Excessive neuroinflammation can influence communication between the brain and the peripheral immune system during disease states. In some neurodegenerative diseases, including AD, peripheral immune cells, such as monocytes, cross the blood-brain barrier to respond to inflammation. This infiltration of monocytes from the periphery has been shown to cause more damage. Resident microglia can also become chronically inflamed or reactive (Figure 4), which can lead to neuronal impairments, including synapse and myelin loss. We are working to better understand obesity-induced neuroinflammation and peripheral immune cell infiltration into the brain (Figure 5), as well as ways to ameliorate inflammation by exercising or by genetically disrupting monocyte infiltration. 

Gareth Howell

Figure 5: Increased reactive monocytes in response to western diet (WD) in B6.APBTg mice. The neuroinflammatory response to a western diet can be detrimental to the health of neurons, which can lead to a cognitive impairment. The number of microglia (labeled by IBA1 in red) is increasing in response to WD in the hippocampus. This is likely due to peripheral immune cells infiltrating into the brain in response to inflammatory cytokines. Trem2 (green) is expressed on monocytes/macrophages (including microglia) in environments of severe inflammation, including in neurodegenerative diseases like AD.

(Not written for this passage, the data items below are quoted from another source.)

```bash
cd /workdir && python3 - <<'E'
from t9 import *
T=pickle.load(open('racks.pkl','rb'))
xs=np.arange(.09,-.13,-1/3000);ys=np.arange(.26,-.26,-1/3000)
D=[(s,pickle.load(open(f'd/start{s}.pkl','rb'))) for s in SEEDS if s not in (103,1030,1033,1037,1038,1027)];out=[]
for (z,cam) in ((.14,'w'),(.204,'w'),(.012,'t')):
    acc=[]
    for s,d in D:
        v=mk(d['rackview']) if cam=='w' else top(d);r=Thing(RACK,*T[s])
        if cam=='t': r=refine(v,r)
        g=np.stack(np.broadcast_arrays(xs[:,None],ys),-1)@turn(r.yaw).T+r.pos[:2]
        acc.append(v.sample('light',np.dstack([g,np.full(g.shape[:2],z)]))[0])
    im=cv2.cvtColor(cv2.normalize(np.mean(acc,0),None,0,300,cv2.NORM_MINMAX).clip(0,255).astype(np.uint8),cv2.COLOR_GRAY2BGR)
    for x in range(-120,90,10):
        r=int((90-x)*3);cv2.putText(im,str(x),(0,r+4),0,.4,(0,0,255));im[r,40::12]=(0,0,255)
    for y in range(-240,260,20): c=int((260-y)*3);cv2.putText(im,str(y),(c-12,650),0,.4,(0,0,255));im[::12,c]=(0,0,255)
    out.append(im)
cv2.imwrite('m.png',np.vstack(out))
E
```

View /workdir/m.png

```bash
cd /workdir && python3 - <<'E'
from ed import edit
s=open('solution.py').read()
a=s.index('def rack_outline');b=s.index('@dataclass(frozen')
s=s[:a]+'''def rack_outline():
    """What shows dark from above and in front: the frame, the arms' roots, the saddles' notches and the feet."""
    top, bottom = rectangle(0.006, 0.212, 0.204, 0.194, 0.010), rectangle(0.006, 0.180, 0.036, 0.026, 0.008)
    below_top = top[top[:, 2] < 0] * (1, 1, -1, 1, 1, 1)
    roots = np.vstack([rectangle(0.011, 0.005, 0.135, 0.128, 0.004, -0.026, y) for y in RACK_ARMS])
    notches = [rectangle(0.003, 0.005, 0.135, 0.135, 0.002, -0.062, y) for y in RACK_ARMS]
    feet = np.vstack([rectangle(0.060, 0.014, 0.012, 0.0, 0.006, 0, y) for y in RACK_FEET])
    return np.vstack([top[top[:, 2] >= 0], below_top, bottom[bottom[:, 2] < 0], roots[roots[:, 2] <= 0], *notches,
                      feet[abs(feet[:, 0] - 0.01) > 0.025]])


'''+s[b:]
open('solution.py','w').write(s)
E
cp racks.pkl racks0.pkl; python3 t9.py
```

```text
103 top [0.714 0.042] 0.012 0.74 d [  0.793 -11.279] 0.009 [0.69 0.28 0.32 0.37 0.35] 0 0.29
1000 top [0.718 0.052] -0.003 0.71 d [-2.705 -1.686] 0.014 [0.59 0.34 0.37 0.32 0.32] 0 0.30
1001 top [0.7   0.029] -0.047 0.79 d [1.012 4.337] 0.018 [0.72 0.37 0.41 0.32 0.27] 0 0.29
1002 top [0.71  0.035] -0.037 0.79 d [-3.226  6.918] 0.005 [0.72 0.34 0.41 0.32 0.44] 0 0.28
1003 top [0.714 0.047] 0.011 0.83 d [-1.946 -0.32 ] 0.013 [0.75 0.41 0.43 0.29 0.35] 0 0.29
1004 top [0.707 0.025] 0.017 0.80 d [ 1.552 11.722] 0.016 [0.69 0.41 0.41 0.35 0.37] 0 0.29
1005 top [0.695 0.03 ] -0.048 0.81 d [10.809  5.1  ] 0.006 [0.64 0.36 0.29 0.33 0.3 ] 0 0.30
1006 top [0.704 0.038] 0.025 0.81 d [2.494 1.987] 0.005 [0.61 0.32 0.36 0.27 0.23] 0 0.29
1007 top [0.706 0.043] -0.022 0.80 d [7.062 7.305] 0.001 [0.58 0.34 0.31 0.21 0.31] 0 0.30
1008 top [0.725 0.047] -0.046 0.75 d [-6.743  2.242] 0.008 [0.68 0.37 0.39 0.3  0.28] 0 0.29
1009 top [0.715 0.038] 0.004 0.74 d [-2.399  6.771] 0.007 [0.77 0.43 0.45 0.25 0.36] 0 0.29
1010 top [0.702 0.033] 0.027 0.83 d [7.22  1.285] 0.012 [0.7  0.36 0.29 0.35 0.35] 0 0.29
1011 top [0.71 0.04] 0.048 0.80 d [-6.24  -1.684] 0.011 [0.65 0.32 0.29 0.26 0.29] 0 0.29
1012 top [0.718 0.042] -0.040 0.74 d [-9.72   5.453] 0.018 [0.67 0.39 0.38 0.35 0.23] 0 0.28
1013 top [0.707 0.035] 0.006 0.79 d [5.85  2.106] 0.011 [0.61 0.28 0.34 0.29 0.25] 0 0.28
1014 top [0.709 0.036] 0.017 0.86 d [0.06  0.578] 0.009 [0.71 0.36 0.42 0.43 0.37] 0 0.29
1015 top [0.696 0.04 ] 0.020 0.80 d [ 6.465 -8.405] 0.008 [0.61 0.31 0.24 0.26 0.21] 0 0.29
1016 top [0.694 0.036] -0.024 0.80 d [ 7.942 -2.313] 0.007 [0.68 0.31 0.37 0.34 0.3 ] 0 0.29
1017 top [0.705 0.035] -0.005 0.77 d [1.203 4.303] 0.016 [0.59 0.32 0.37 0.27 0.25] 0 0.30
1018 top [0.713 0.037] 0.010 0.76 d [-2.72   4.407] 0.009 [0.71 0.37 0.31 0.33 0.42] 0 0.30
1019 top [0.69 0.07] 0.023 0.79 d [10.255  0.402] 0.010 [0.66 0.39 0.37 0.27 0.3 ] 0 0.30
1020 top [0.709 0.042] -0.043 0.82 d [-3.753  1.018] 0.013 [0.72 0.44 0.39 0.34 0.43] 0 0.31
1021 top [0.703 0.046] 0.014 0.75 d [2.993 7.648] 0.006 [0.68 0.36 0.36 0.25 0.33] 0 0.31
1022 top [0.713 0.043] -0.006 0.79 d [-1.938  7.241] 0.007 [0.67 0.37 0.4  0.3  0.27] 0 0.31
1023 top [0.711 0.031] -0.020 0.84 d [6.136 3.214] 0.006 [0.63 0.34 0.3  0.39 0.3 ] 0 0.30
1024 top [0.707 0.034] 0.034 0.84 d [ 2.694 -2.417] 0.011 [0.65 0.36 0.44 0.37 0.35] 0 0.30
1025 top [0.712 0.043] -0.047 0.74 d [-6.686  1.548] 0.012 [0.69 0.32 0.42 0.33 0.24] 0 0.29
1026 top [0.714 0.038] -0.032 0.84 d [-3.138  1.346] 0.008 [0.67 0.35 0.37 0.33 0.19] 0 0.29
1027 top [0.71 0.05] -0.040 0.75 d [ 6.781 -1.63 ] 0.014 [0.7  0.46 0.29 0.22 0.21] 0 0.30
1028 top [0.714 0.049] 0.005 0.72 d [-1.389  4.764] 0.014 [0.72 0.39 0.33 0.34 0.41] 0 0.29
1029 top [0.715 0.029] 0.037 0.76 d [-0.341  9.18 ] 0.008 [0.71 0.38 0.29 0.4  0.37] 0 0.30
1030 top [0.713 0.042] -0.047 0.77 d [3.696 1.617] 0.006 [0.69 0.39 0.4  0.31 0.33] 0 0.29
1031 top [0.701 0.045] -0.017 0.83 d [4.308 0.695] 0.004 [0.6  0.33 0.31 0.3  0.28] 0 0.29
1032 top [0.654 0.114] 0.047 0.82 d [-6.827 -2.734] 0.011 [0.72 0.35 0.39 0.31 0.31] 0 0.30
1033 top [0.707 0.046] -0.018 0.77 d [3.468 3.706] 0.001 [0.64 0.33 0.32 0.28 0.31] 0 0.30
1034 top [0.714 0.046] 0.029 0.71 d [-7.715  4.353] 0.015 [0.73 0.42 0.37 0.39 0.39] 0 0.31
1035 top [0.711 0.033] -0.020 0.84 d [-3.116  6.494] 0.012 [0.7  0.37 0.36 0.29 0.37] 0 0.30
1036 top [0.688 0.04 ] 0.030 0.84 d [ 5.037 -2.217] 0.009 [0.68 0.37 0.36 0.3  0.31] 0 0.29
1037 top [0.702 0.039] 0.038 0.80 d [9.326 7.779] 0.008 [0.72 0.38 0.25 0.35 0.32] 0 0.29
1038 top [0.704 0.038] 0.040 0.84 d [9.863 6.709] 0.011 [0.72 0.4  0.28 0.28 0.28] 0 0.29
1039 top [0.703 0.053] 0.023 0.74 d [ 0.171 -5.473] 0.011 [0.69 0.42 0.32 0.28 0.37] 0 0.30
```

Investigating cell specific roles of complement cascade in glaucoma

In addition to our interests in the role of the complement cascade in aging and dementias, we are studying its role in glaucoma, a disease that affects 70 million people. Glaucoma is a leading cause of blindness worldwide, characterized by the loss of retinal ganglion cells (RGCs), the output neurons of the retina. Age and intraocular pressure elevation are major risk factors for glaucoma. Complement expression increases in human glaucoma and in all animal models of glaucoma assessed to date. Our work extended previous studies by showing that induction of the complement cascade occurs very early during glaucoma (in both RGCs and monocyte-derived cells) (Figure 6). We found that DBA/2J mice with a targeted null mutation in the gene for complement component 1qa (C1qa) are robustly protected from glaucoma. The robust protection highlights the importance of determining exactly how the complement cascade influences glaucoma. C1QA is expressed in at least two cell types (RGCs and microglia). Complement component C3 is also expressed in astrocytes. We are functionally testing the importance of C1Q and C3 from neurons, myeloid-derived cells and astrocytes using conditional knockout mice. Determining the significance of complement biosynthesis by each of these cell types is important for designing therapeutic interventions that manipulate the complement system.

Gareth Howell

Figure 6: Molecular clustering identifies early stages of glaucoma in the retina. Pathway analysis (using DAVID) of differentially expressed genes in two early stages of glaucoma identified the complement cascade as the most significantly over-enriched pathway. Genes shown in red have greater expression in the second molecularly defined retinal stage. The three genes marked by red and bold boxes were differentially expressed in the earliest retinal stage.